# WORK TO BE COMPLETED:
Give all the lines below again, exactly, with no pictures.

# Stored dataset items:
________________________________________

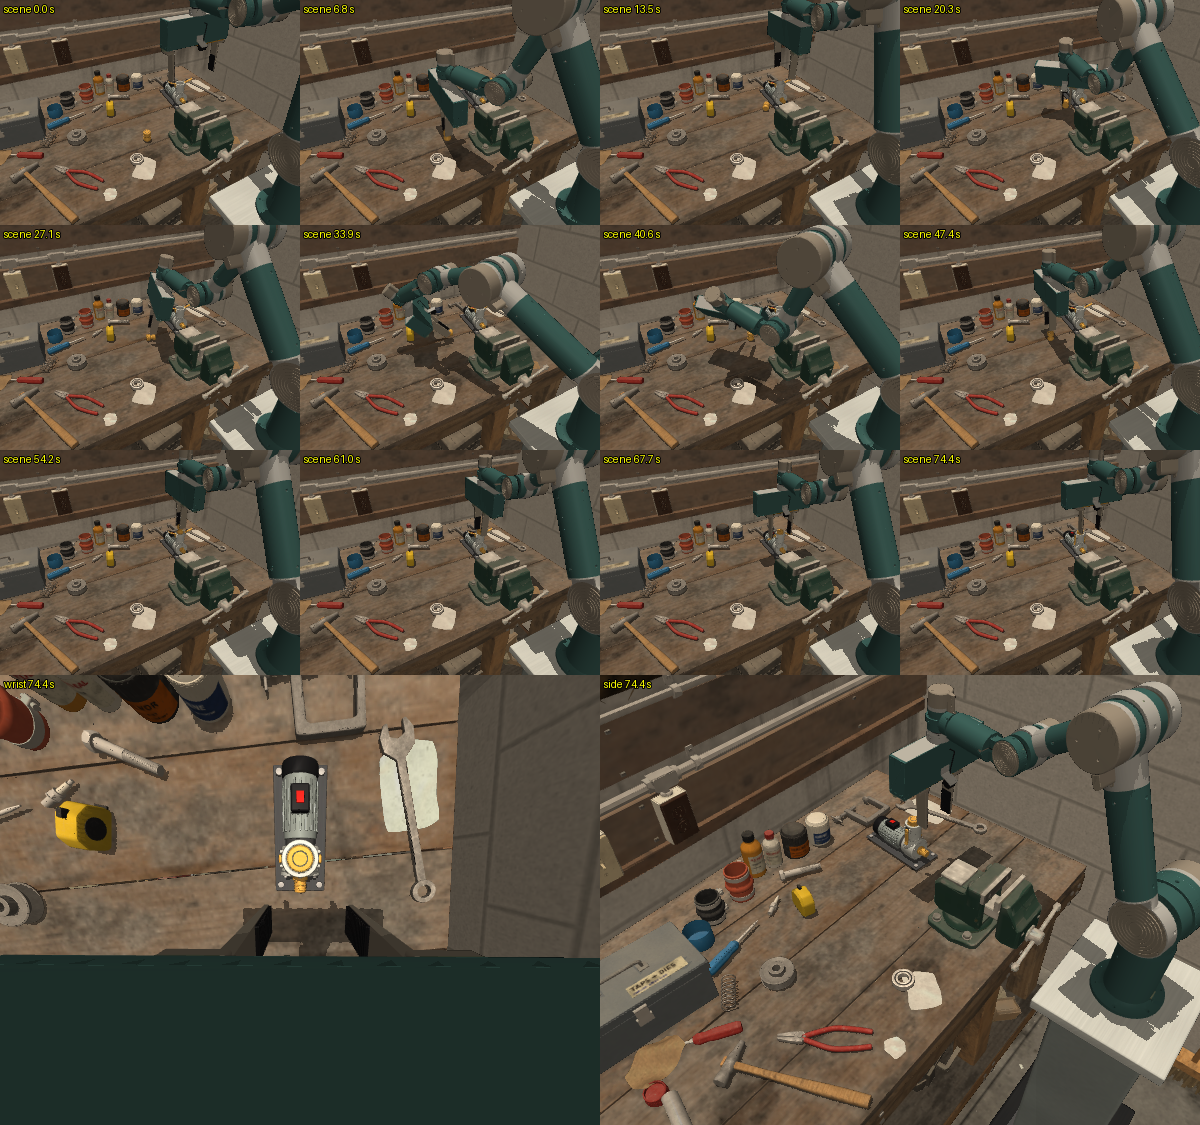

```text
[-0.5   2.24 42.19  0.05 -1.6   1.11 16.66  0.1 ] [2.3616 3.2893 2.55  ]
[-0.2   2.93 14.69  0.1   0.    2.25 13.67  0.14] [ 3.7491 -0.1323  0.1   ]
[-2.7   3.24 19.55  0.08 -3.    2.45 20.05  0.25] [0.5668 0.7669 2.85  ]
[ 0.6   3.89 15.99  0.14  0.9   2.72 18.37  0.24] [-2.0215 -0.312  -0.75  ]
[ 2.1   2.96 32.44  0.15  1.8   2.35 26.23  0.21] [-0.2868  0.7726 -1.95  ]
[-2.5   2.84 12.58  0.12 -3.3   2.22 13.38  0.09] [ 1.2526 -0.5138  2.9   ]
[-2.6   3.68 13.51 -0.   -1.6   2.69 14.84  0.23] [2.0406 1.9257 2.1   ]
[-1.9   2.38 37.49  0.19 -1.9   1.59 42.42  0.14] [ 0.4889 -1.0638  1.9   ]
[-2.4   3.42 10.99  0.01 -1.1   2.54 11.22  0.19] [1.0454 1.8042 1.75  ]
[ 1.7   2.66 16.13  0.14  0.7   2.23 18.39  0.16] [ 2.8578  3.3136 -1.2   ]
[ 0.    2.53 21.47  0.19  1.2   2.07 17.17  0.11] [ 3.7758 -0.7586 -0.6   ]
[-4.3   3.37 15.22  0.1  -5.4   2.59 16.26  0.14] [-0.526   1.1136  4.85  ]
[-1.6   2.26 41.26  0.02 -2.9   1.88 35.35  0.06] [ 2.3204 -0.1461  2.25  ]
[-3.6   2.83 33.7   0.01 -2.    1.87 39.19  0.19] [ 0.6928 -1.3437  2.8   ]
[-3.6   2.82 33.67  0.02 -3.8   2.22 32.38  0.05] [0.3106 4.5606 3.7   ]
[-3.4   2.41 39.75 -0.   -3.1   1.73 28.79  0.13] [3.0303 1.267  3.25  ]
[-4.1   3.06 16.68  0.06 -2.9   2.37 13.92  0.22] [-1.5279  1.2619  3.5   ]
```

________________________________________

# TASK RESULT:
```text
[-0.5   2.24 42.19  0.05 -1.6   1.11 16.66  0.1 ] [2.3616 3.2893 2.55  ]
[-0.2   2.93 14.69  0.1   0.    2.25 13.67  0.14] [ 3.7491 -0.1323  0.1   ]
[-2.7   3.24 19.55  0.08 -3.    2.45 20.05  0.25] [0.5668 0.7669 2.85  ]
[ 0.6   3.89 15.99  0.14  0.9   2.72 18.37  0.24] [-2.0215 -0.312  -0.75  ]
[ 2.1   2.96 32.44  0.15  1.8   2.35 26.23  0.21] [-0.2868  0.7726 -1.95  ]
[-2.5   2.84 12.58  0.12 -3.3   2.22 13.38  0.09] [ 1.2526 -0.5138  2.9   ]
[-2.6   3.68 13.51 -0.   -1.6   2.69 14.84  0.23] [2.0406 1.9257 2.1   ]
[-1.9   2.38 37.49  0.19 -1.9   1.59 42.42  0.14] [ 0.4889 -1.0638  1.9   ]
[-2.4   3.42 10.99  0.01 -1.1   2.54 11.22  0.19] [1.0454 1.8042 1.75  ]
[ 1.7   2.66 16.13  0.14  0.7   2.23 18.39  0.16] [ 2.8578  3.3136 -1.2   ]
[ 0.    2.53 21.47  0.19  1.2   2.07 17.17  0.11] [ 3.7758 -0.7586 -0.6   ]
[-4.3   3.37 15.22  0.1  -5.4   2.59 16.26  0.14] [-0.526   1.1136  4.85  ]
[-1.6   2.26 41.26  0.02 -2.9   1.88 35.35  0.06] [ 2.3204 -0.1461  2.25  ]
[-3.6   2.83 33.7   0.01 -2.    1.87 39.19  0.19] [ 0.6928 -1.3437  2.8   ]
[-3.6   2.82 33.67  0.02 -3.8   2.22 32.38  0.05] [0.3106 4.5606 3.7   ]
[-3.4   2.41 39.75 -0.   -3.1   1.73 28.79  0.13] [3.0303 1.267  3.25  ]
[-4.1   3.06 16.68  0.06 -2.9   2.37 13.92  0.22] [-1.5279  1.2619  3.5   ]
```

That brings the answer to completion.